June 19, 2011 Comments off

After the credit crisis hit we all realized that there’s a lot more risk out there than can be described by trailing volatility measures.  Once I decided to leave the hedge fund world, I was thinking about working for the “other side,” namely to help quantify risk and/or work on the side of the regulators.  I applied to the SEC, the New York Fed, and Riskmetrics, a software company which had a good reputation.  I never heard from the Fed, and the SEC didn’t seem to have something for me, but I landed a job at Riskmetrics.

I figured it this way: if you work on a risk in a good way, if you make a better risk model, then you can at least argue you are improving the world.  If you are instead making a bad risk model, and you know it, then you’re making the world a worse, riskier place.  For example if you are working for a rating agency and get paid to ignore signs of riskiness, then that would be the not improving the world kind.

I really enjoyed my job, and after some months I was put in charge of “risk methodology,” which meant I got to think about how to quantify risk and why.  I worked on our credit default model, which was super interesting, and I got to talk to the head trader of one of the biggest CDS trading desks regularly to understand the details of the market.  In fact many of the biggest hedge funds and banks and pension funds send their portfolios daily to companies such as Riskmetrics to get overnight assessments of the riskiness of their portfolios.  Bottomline is that my job kind of rocked, but it didn’t last forever; we were acquired soon after that by a company which didn’t offer me the same kind of position and I left pretty soon.

Here’s an article that very clearly articulates some of the problems in the field of quantitative risk.  In my opinion it doesn’t go far enough with respect to their last point, or maybe it misses something, where they talk about “forecasting extreme risks.”  This refers to the kind of thing that happens in a crisis, when all sorts of people are pulling out of the market at the same time and there are cascading, catastrophic losses.

What gets to me about this is that everyone talks about moments like these as if they can’t be modeled, but of course they can be, to a limited extent.  Namely, although we don’t know what the next huge crisis will be, there are a few obvious candidates (like the Greek, Portuguese, Irish, or U.S. defaulting on their debt) which we should be keeping an eye on to the best of our quantitative abilities.  Many of the “panic” situations (like the mortgage-backed securities debacle) were pretty obvious risks weeks or months in advance of their occurring, but people just didn’t know how to anticipate the consequences.  That’s fine for a given individual trader but shouldn’t be true for the government.

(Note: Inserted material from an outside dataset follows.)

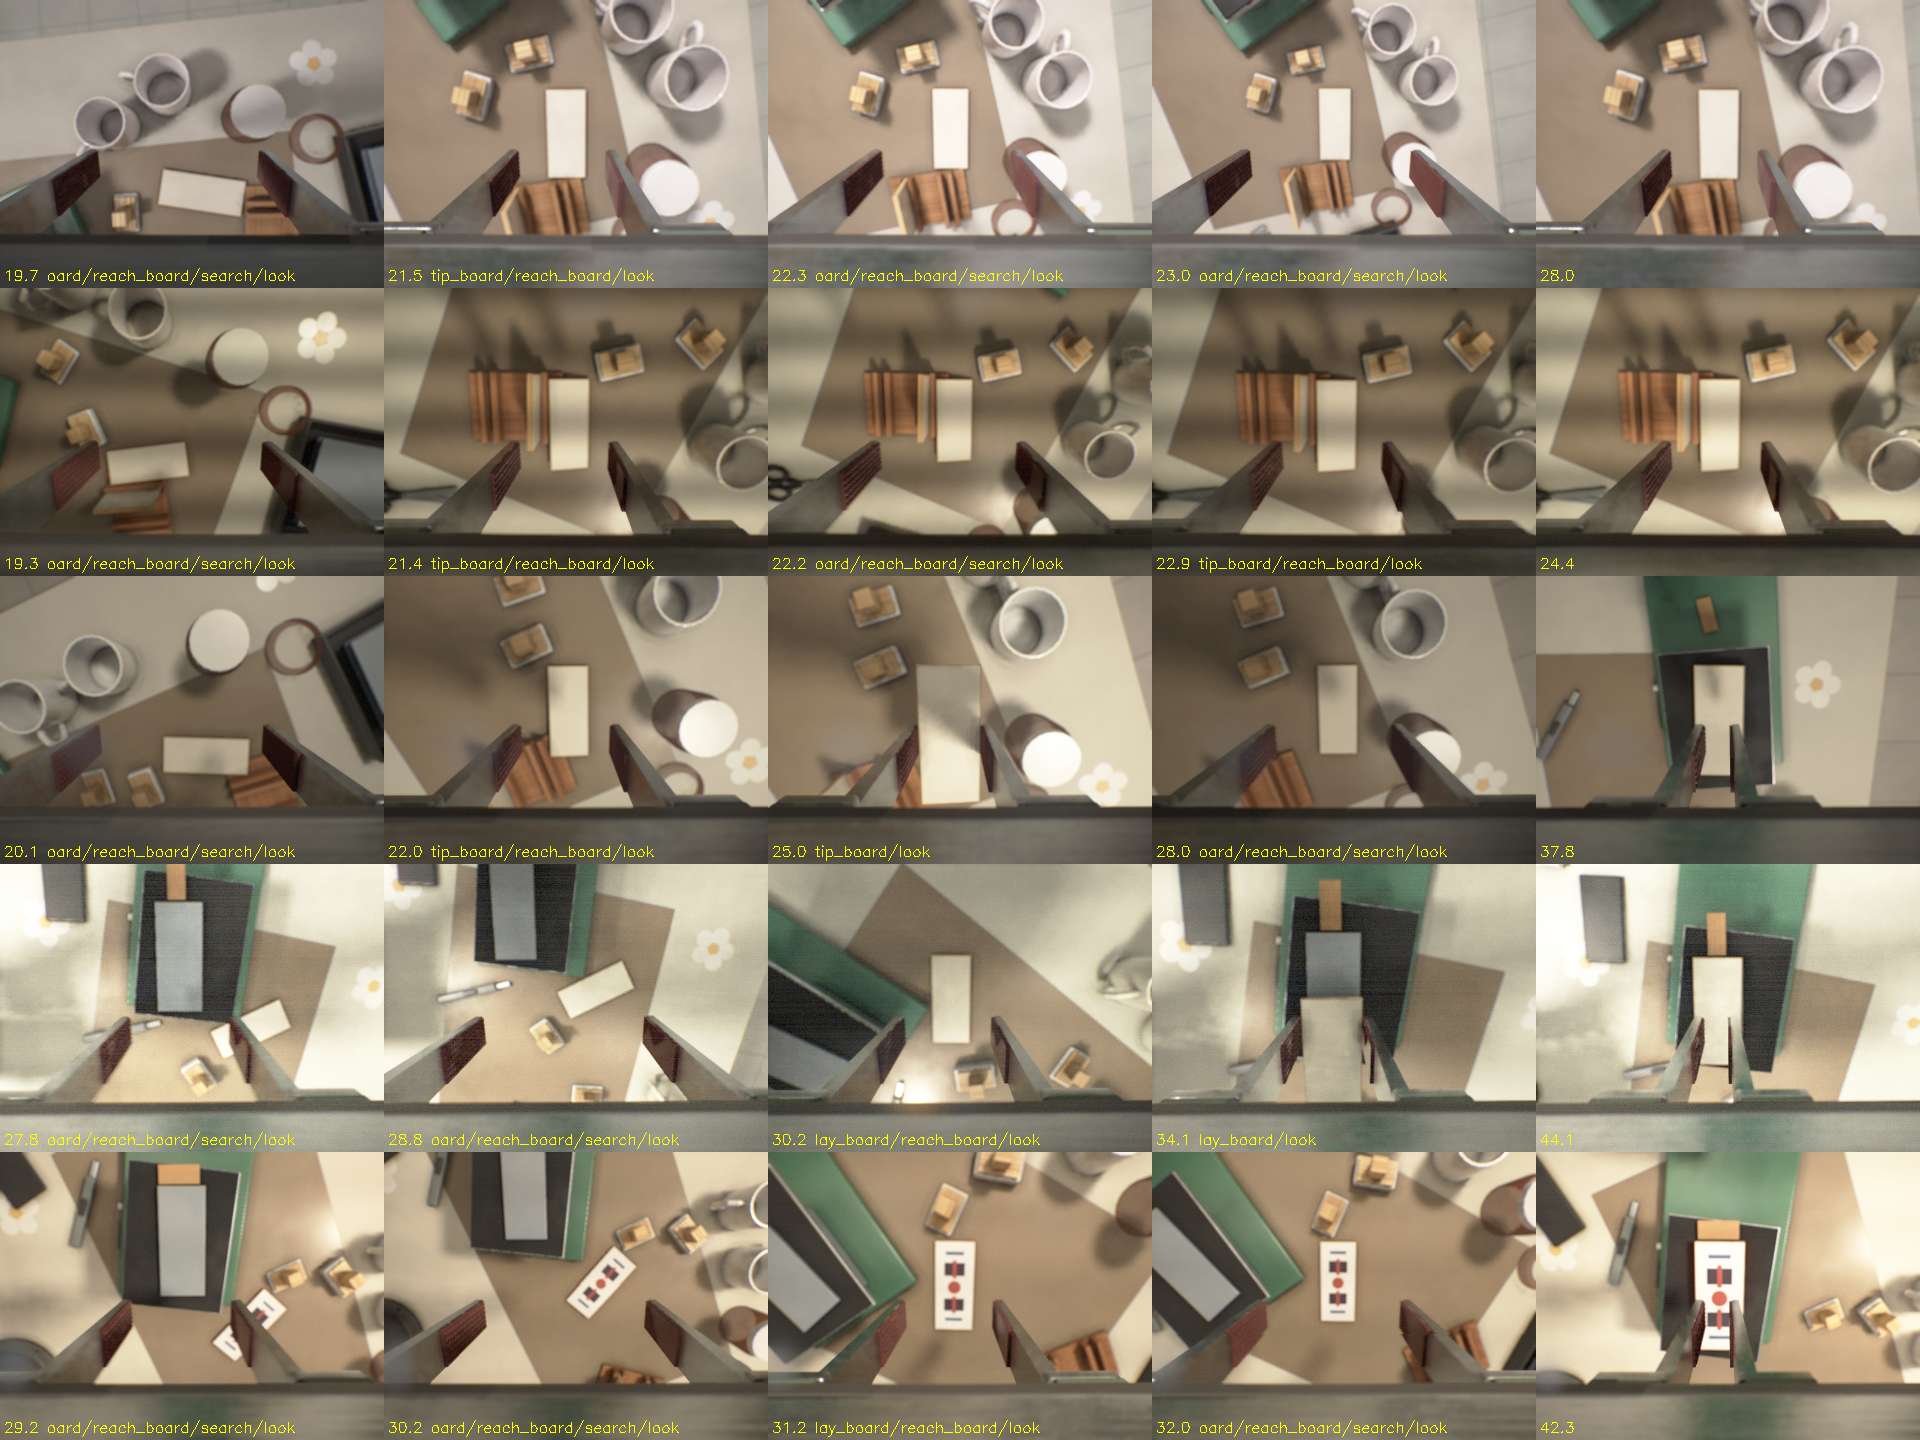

I think the first step should be to compile a longish list of possible disaster scenarios (include the ones we’ve already seen happen) and decide what the probability of each scenario is- these probabilities can be updated each week by a crew of economists or what have you.   Secondly and separately, set up a quantitative model which tries to capture the resulting cascade of consequences that each scenario would create;  this would be complicated and involve things like guessing the losses at which hedge funds start liquidating their books, but should be aided by amassing huge amounts of information of the underlying portfolios of the largest institutions.

In my opinion the regulators have made a huge mistake in the past three years by _not_ insisting on getting the entire portfolio from every major hedge fund and bank every night (which from above we know is possible for them since they already send them to Riskmetrics-like software companies, although I’ve read articles where they claim this would be way too onerous a task) and, with that deep information, model the effect of a crisis scenario from our above list;  how would it affect the bond market?  The CDS market?  The model which already exists at quantitative hedge funds now, which measures the impact and decay on trades, is a great start. Moreover, this model is not impossible to train (i.e. the actual coefficients inside the model’s formulas aren’t that hard to estimate), in fact it wouldn’t be that big a deal if we had as much data as I’m talking about.  To me it’s unbelievable that we aren’t getting this portfolio information every day (or even intraday) and creating a “systemic impact model,” because it would clearly make us better prepared for future events (although not of course perfectly prepared)  and no hedge fund or bank could argue that we shouldn’t be worried – it should be one of the costs of doing business on Wall Street.

The Greek situation

If you’re anything like me, you eat up the news on the Greek situation whenever and wherever you can.  It’s like watching a slow-motion train wreck that takes years to hit.  No, even better, it’s like this:

Imagine there’s a family that you know as self-absorbed, undisciplined, and indulgent, especially with their kids- they let their kids watch too much TV, they give their kids every gadget they can’t really afford, flat-screen TVs on credit, they stay up too late, eat crap food, they bribe their kids to like them, bringing them presents after every trip.  It borders on neglect, for God’s sake, and it will come back to haunt them, you think to yourself.  Then imagine seeing them in a crowded restaurant with their kids, older now, and utterly obnoxious and lazy and entitled, screaming at the top of their lungs that whatever the complaint is, it’s definitely not their fault, it’s their stinking parents’ fault, and why should they get a job.  It’s an obnoxiously satisfying scene to watch as an exhausted parent who has been sure to feed their kids broccoli and have their kids tucked in by 9 with their homework done and their backpacks ready for school the next day.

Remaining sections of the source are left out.